Marco Giampaolo’s tenure at AC Milan was short-lived but feels like an eternity ago now, with Stefano Pioli’s reign almost in full swing.
Giampaolo arrived over the summer but ultimately last just 111 days and seven games in charge before being replaced by Pioli, a choice that divided opinion among Rossoneri supporters it would be fair to say.
Now, with round 14 in the books we can reflect on Pioli’s first seven games in charge and see how the two stack up against each other using some key statistics, all of which are courtesy of WhoScored.
The figures presented are per 90 averages from their respective spells, apart from the cards which are totals.
This may potentially come as a shock to some, but the points return under Giampaolo was better. Obviously though it must be noted that his wins came against Brescia, Hellas Verona and Genoa, while Pioli was thrust almost straight into a run of games which included playing Roma, Lazio, Juventus and Napoli.
A worrying trend for Milan so far this season has been their inability to score, evidenced by the fact they have netted just 13 times all season. Again, the fact Pioli has had a much tougher schedule to start suggests he gets the edge in this, but the worries still remain.
Despite conceding one goal in the opening three match days, things fell apart at the back under Giampaolo in the games against Inter, Torino and Fiorentina. After a ropey start which included conceding two goals against each of Lecce, Roma and Lazio, Pioli seems to have somewhat restored some resilience to the back line.
Many might have assumed that the Rossoneri have fared much better in terms of possession numbers, but that actually hasn’t been the case.
Giampaolo’s stats are helped by the first three games of the season and it tails off a bit after that, while Milan had less than 50% of the ball when Pioli was in charge against Lazio, Juve and Napoli – which is almost to be expected.
Pioli wins this battle quite comfortably despite having faced tougher opponents.

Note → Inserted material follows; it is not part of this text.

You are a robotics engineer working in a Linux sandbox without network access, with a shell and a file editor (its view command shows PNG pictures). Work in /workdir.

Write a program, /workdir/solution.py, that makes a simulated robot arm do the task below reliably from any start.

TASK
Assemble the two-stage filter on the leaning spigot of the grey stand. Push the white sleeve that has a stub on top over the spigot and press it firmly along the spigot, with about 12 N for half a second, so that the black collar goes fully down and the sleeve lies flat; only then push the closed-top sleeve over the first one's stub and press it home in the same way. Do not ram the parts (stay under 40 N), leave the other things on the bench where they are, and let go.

Giampaolo’s side just wasn’t known for producing a lot of chances, and they twice (versus Inter and Genoa) failed to amass 10 total shots.
Things are picking up under the current boss though, with 27 total shots in the last game against Parma.
Shots on target
Another easy win for the former Fiorentina and Lazio head coach in this one. Only once under Giampaolo did Milan amass five or more shots on target, while that has been done three times in seven games under Pioli.
Total shots conceded
There were actually three occasions under Giampaolo when the Diavolo conceded less than 10 total shots, but the games against Udinese, Inter, Fiorentina and Genoa make for grim reading.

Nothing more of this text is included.